Your beginning point right here will be to compose the well balanced chemical equation that defines the ionization that the trimethylammonium cation, #("CH"_3)_3"NH"^(+)#, the conjugate acid the trimethylamine, #("CH"_3)_3"N"#.

Next, usage an ICE table to determine the equilibrium concentration the the hydronium cations, #"H"_3"O"^(+)#, that result from the ionization the the conjugate acid.

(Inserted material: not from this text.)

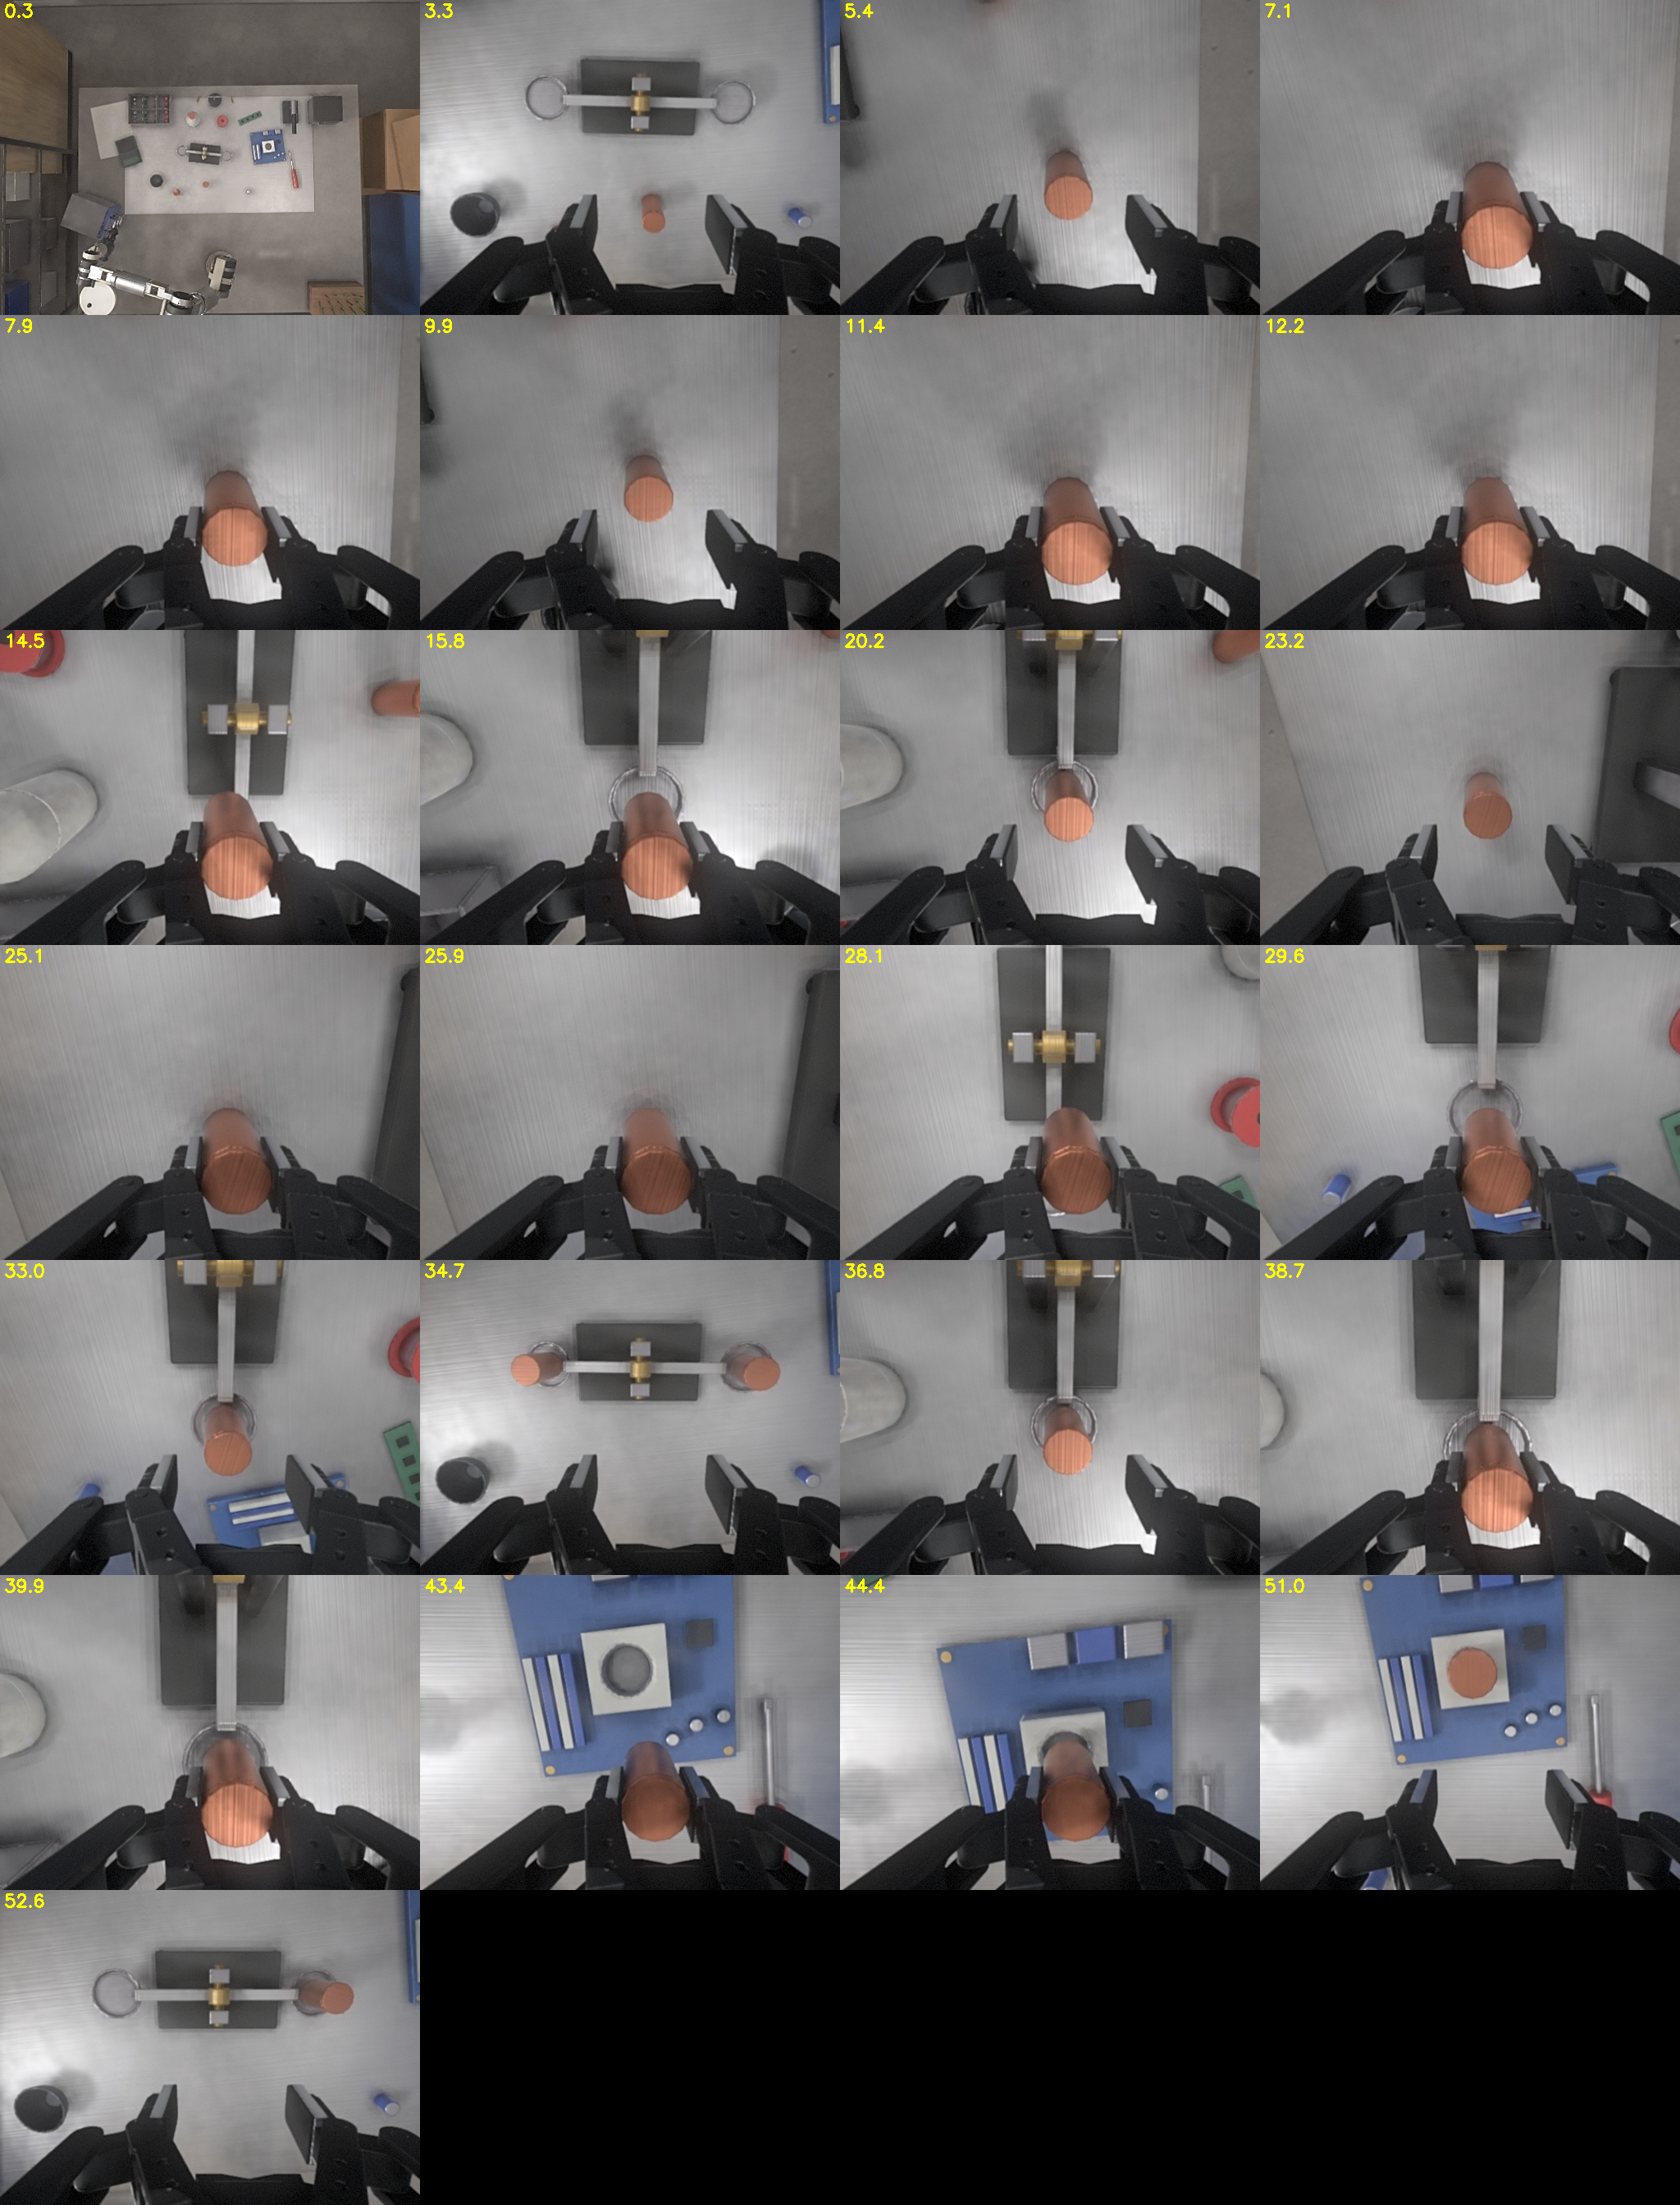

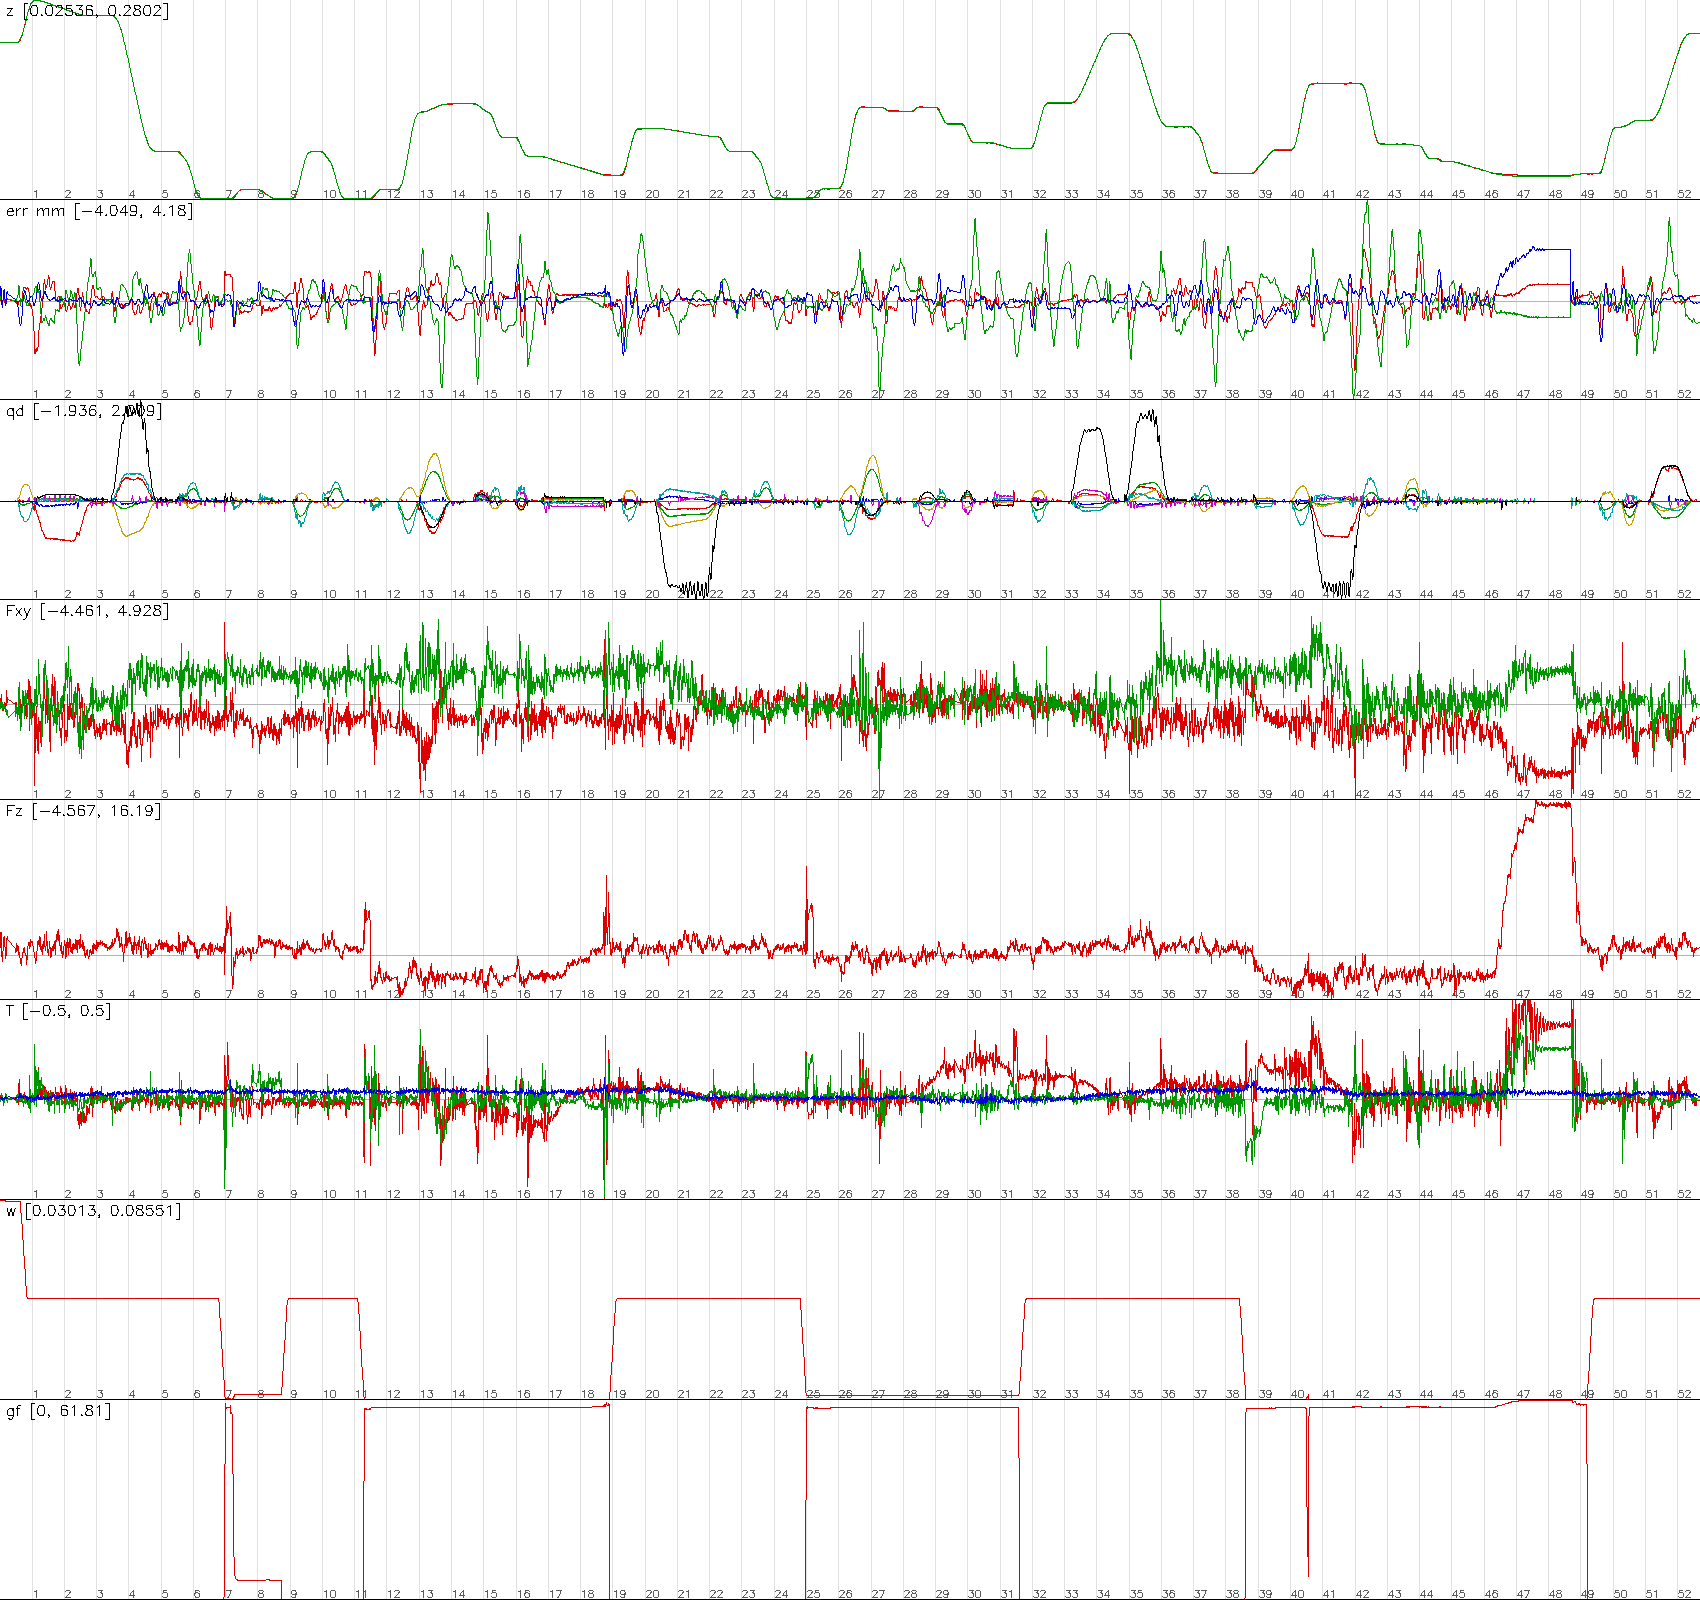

The trimethylammonium cation will react v water to reform some of the weak base and also produce hydronium cations, both in a #1:1# mole ratio.

This way that because that every mole the conjugate acid that ionizes, you get one mole that weak base and one mole the hydronium cations.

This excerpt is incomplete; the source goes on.